Here are the main issues I’m experiencing:

  • The model feels noticeably “less intelligent” than before.

  • Responses are more generic and less context-aware.

  • It often ignores previously provided project context or code structure.

  • Code completion quality has dropped, especially for multi-file reasoning.

  • Longer reasoning tasks now frequently produce shallow or incorrect answers.

  • Cursor has become much slower:

    • Higher latency before responses start

    • More freezes/stalls during generation

    • Slower indexing/search in large projects

  • Agent mode sometimes loops or loses track of the original task.

  • Large codebases that previously worked smoothly now feel difficult to work with.

My environment:

  • Large Python/robotics codebases

  • RL training pipelines

  • Multi-file projects with long context windows

  • Frequent terminal + code editing + AI agent workflows

This degradation has become noticeable enough that it’s impacting productivity.

Could the team clarify:

  1. Whether there were recent model/backend changes affecting performance?

  2. Whether context window handling or agent memory behavior changed?

  3. Any recommended settings or configurations to restore previous performance?

  4. Whether there are known issues related to slower inference or degraded reasoning quality?

I really appreciate Cursor and hope the experience can return to the level it previously had.

Thanks.

Hi @LiuChaoqun2022, one quick thing you could try would be to empty or copy out your chat data out of your current installation and see if the issue persist, chat historic are loaded at every boot of cursor, for me, at a time, it represented more than 25 Gb of data being loaded at every start of Cursor, after copying it out my instance returned as fresh as what it was before, old chat instance are saved in state.vscdb fil, you can find it at ~cursor\user\globalStorage, if it’s really big, try as I said.. if not, we will have to dig more to find to root issue.

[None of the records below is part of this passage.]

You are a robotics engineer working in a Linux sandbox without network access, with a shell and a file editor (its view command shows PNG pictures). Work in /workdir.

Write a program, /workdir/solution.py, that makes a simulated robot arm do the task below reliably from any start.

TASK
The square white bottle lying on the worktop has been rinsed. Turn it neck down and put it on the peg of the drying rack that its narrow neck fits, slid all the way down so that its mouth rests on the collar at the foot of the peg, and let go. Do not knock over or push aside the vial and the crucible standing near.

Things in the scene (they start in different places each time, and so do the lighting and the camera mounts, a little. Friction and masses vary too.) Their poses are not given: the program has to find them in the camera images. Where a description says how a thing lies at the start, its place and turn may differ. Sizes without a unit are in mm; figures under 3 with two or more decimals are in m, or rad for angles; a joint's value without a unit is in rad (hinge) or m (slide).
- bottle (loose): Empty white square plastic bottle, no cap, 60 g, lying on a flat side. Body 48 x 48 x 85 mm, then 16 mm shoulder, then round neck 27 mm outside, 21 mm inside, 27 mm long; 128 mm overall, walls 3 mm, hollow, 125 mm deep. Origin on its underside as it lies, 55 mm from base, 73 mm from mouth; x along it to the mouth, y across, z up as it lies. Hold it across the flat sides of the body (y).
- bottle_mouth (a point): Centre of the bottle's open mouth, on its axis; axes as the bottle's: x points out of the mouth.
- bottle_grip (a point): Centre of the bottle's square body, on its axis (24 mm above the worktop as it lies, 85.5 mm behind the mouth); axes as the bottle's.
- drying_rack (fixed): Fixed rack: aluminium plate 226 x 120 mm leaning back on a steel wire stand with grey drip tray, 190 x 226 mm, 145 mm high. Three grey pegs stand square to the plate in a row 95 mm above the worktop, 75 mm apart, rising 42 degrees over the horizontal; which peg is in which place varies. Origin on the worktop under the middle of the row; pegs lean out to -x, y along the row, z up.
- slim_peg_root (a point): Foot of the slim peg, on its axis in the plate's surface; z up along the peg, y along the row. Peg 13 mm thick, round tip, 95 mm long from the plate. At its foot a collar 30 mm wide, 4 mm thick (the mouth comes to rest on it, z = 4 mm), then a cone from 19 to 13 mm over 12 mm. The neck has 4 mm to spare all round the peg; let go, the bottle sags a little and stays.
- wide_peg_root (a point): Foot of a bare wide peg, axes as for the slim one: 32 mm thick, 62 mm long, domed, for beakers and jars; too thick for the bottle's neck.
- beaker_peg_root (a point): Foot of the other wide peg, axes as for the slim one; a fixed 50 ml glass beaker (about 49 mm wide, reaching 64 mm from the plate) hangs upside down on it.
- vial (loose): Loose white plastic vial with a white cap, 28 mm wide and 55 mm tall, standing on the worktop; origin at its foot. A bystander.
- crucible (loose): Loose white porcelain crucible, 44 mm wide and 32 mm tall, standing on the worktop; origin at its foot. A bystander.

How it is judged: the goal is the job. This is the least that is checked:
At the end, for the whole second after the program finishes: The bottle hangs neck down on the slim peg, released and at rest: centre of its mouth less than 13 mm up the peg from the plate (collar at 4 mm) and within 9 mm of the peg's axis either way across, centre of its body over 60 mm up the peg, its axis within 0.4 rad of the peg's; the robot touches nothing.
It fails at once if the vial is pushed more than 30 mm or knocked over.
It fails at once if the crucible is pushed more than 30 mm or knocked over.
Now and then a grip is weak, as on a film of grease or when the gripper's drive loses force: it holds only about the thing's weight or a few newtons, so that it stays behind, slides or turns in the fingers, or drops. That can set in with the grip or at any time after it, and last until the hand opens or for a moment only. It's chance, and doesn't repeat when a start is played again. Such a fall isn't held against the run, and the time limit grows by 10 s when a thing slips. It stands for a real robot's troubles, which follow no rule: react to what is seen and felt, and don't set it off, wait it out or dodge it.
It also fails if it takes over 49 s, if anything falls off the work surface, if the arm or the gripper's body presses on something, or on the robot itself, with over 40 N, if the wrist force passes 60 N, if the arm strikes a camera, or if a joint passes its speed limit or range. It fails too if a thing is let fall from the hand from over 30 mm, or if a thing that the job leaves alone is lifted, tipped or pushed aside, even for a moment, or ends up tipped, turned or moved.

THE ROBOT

Thank you for your reply !
The key issue is that I just got a new computer, and the chat history issue isn’t there yet; it’s just that the cursor is slow. Could you please test my account on my end? I urgently need it.

indeed, will check on that! would you mind also sharing your cursor version and other detail that can be found in the screenshot attached

image

this is my cursor version and i work in windows OS.

在 2026-05-15 07:21:38,“Tom Coustols” [email protected] 写道:

Hey, thanks for the detailed report. I can see the version in the screenshot, thanks. To really dig in, just saying “slow” is hard to pass to engineering. We need specifics.

Can you share:

  1. The Request ID for one or two slow requests (models Composer 2 / Opus 4.7 / Auto). You can get it like this: in chat top right menu > Copy Request ID. If Privacy Mode is on, the ID might be limited.
  2. Which model you use most often and in which mode (Agent / Plan / Ask).
  3. Rough repo size (files / GB).
  4. Network details, are you on a VPN or a corporate proxy like Zscaler?

In the meantime, here are a few things you can check on your side:

  • Run Diagnostics: Cursor Settings > Network > Run Diagnostics. This will show if it’s a network issue.
  • If you’re on a corporate network or VPN, try turning on Disable HTTP/2: App Settings Ctrl+, > search for HTTP/2 > enable Disable HTTP/2. This often fixes hanging on large responses.
  • Extensions: run cursor --disable-extensions in Terminal and compare. If it’s faster, one of the extensions is the cause.
  • Process Explorer: Ctrl+Shift+P > Developer: Open Process Explorer. Check what’s using CPU/RAM (extensionHost, ptyHost).

For the “less intelligent” or less context-aware replies, we can only troubleshoot with the Request ID of a specific bad answer. With that, we can see what actually went to the backend (context, tokens, model routing).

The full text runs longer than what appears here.